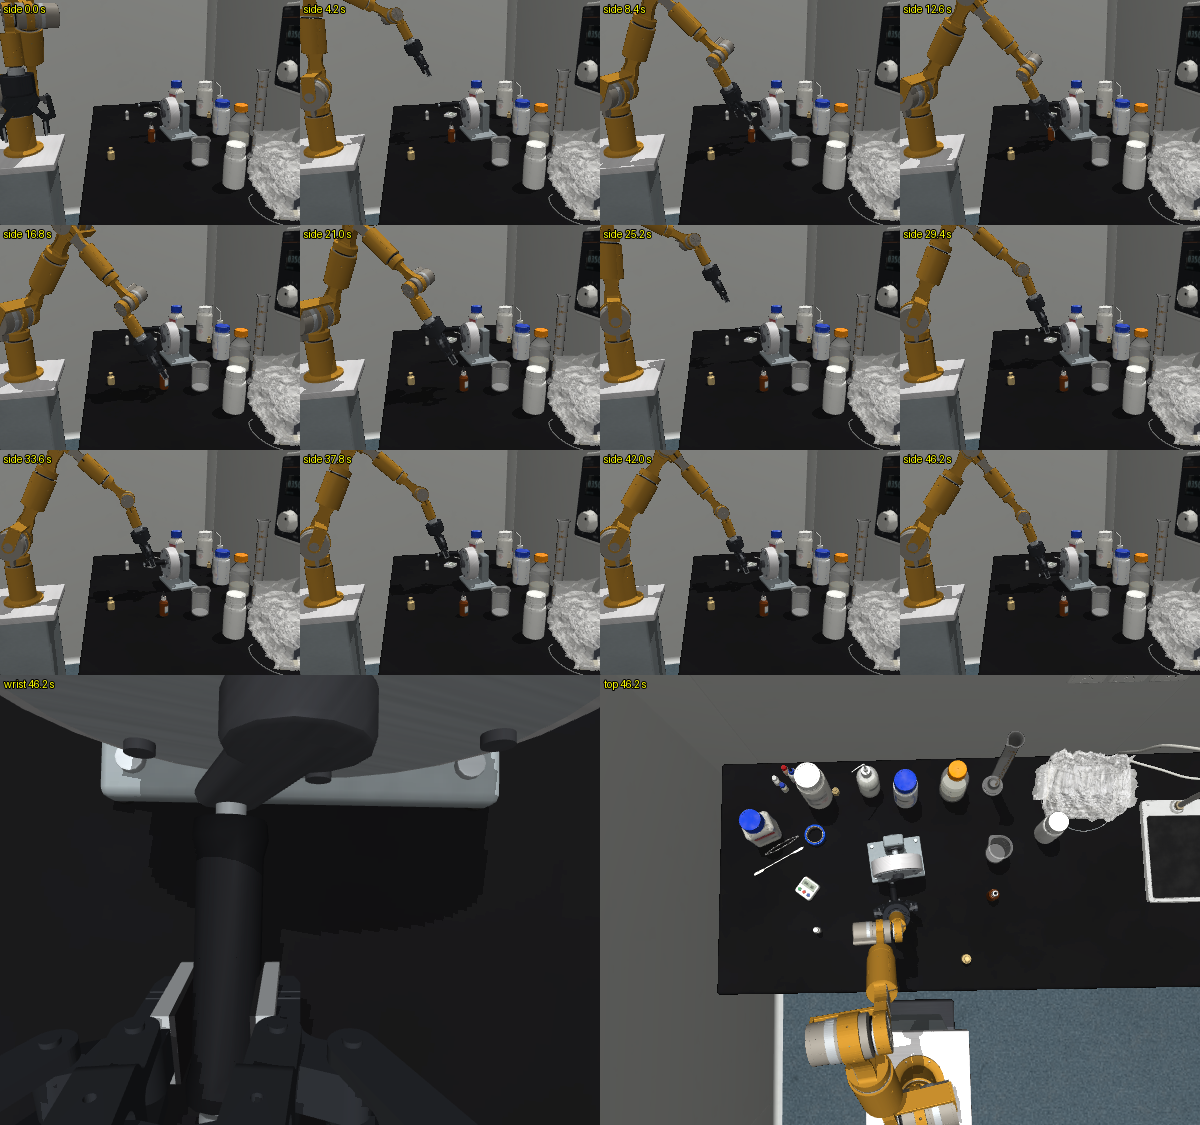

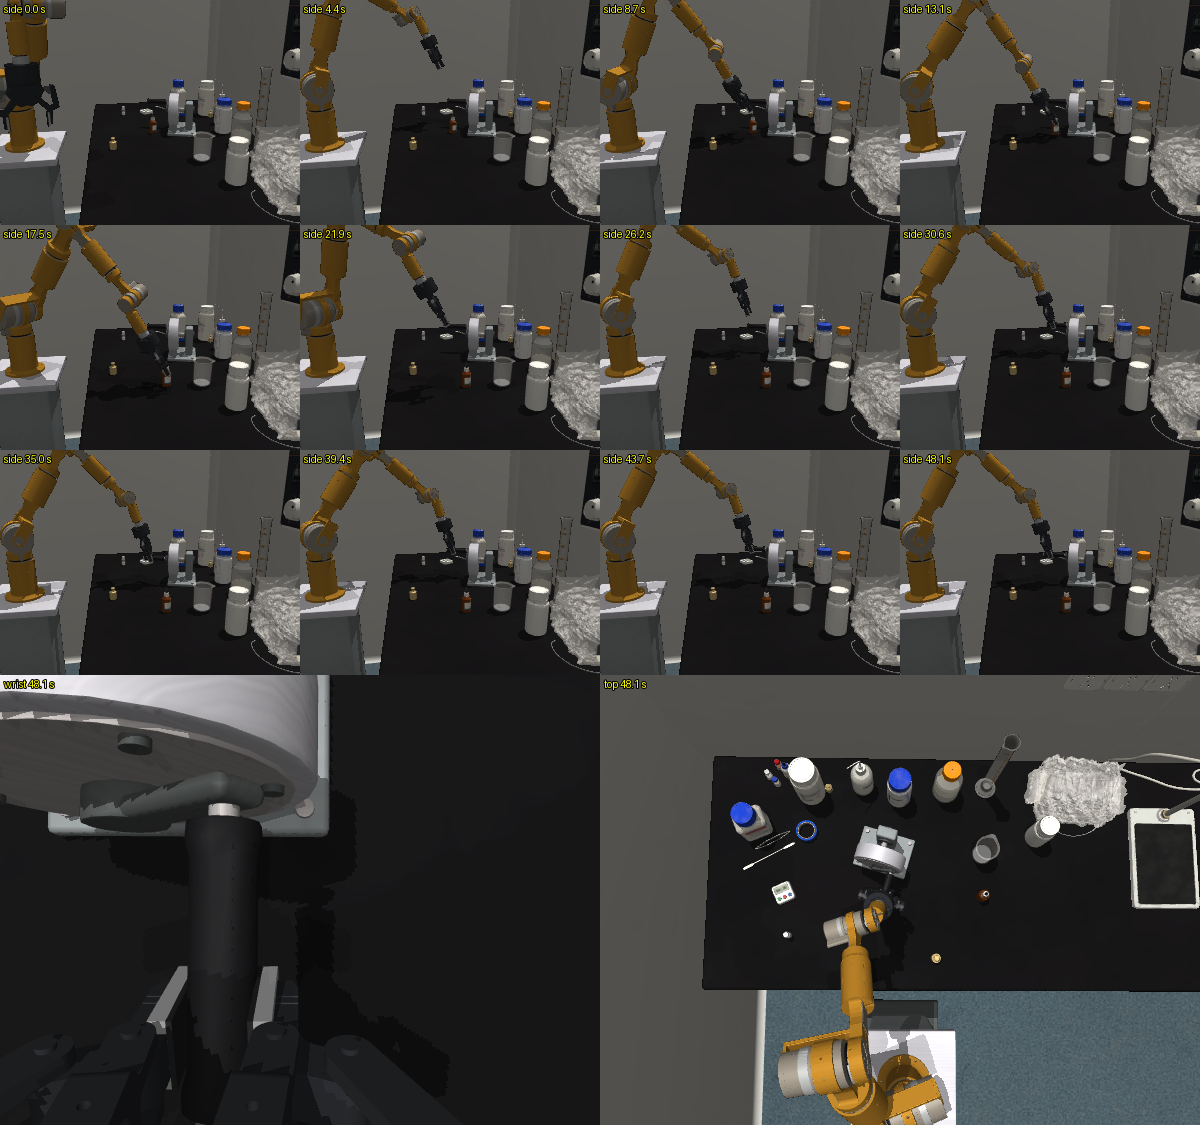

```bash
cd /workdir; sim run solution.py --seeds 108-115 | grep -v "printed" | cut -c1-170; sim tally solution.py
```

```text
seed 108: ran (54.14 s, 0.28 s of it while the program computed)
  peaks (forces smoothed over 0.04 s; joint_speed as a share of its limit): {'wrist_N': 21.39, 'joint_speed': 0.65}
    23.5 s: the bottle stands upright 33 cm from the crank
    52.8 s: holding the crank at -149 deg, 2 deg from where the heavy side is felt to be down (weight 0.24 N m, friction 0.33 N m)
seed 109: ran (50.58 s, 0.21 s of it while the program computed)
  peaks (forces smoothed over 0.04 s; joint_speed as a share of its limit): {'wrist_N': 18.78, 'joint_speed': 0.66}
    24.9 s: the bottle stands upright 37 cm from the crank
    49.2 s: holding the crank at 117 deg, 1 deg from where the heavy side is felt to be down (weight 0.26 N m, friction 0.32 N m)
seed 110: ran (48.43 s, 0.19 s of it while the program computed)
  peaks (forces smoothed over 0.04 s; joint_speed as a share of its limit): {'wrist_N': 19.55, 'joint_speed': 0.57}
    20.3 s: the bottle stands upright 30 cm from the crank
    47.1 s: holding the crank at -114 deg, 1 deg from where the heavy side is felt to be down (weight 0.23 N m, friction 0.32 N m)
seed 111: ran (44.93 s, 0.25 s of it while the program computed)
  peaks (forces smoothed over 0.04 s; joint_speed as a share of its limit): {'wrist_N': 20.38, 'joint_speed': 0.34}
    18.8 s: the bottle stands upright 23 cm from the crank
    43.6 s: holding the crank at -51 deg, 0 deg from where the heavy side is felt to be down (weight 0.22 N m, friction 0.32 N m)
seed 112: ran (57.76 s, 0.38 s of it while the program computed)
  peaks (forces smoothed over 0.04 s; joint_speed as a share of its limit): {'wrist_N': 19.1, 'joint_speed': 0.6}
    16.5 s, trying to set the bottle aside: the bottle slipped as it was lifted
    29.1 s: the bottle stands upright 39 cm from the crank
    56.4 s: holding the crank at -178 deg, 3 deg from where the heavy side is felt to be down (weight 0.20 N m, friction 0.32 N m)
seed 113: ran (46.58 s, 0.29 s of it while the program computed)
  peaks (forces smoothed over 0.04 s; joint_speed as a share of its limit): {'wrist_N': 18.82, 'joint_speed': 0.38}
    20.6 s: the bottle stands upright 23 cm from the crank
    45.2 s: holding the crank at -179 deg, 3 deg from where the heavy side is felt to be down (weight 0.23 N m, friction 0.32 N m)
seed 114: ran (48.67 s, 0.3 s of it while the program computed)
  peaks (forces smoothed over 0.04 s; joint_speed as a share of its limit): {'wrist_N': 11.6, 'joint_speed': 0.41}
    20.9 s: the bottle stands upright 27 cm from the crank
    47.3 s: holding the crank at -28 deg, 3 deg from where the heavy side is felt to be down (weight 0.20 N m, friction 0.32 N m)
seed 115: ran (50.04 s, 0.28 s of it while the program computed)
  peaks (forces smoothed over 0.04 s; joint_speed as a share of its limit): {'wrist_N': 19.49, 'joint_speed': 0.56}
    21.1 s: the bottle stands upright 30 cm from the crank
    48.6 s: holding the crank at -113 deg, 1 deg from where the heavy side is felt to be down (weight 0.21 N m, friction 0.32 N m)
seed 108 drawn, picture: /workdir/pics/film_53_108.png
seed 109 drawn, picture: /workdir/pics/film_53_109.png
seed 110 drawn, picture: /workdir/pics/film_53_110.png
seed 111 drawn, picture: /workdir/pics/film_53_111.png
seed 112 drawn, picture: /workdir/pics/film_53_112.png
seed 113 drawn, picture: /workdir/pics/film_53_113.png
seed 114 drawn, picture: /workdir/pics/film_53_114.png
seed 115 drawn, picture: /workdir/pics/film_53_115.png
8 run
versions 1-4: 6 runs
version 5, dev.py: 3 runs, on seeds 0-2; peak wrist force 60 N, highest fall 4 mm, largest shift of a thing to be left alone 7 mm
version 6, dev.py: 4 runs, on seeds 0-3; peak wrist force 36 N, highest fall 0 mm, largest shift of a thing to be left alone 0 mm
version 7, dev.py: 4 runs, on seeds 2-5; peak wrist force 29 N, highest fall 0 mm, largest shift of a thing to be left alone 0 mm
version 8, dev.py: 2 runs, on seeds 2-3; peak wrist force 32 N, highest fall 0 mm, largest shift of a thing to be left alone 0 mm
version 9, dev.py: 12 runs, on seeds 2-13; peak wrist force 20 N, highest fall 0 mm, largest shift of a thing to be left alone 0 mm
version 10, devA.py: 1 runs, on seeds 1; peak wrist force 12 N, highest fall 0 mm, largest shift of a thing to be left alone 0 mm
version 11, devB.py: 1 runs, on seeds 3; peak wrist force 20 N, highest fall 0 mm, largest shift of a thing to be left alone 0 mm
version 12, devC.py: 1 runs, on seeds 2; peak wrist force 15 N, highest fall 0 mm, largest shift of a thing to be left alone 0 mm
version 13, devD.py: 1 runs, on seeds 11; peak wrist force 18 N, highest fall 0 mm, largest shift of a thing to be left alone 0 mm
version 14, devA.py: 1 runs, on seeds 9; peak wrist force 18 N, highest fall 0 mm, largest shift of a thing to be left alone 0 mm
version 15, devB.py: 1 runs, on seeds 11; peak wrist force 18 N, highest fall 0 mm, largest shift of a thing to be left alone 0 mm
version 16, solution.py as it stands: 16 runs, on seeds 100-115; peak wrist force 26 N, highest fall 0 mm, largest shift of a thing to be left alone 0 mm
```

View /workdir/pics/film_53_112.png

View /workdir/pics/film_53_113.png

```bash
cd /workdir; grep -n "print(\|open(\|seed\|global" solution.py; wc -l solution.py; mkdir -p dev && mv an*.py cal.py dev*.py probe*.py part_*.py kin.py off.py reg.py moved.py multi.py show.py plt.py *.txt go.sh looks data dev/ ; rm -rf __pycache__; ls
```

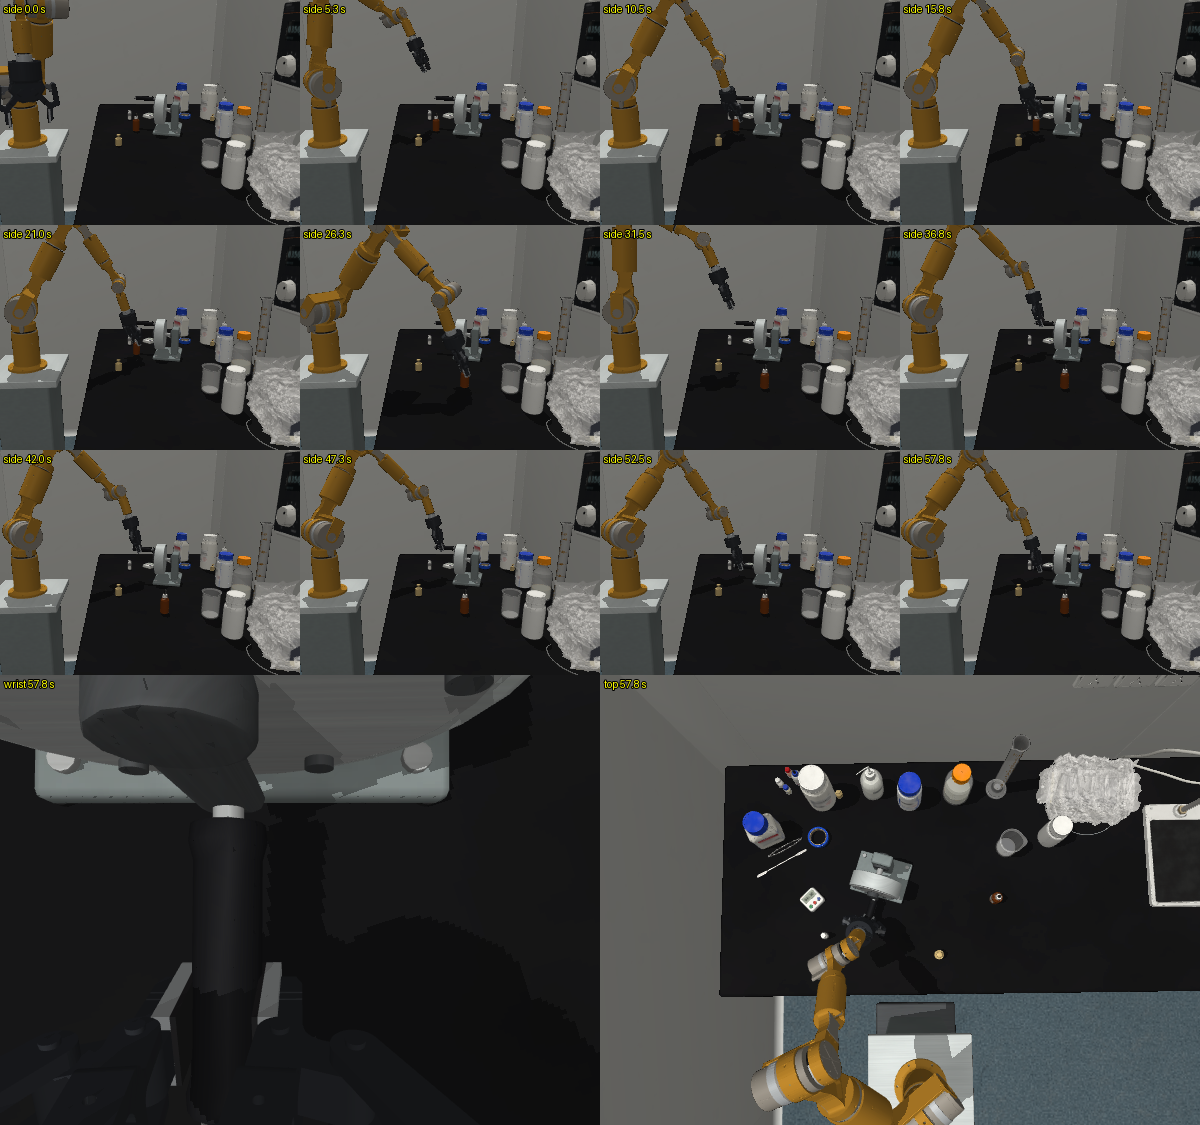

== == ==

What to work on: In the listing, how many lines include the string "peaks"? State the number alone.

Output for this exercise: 8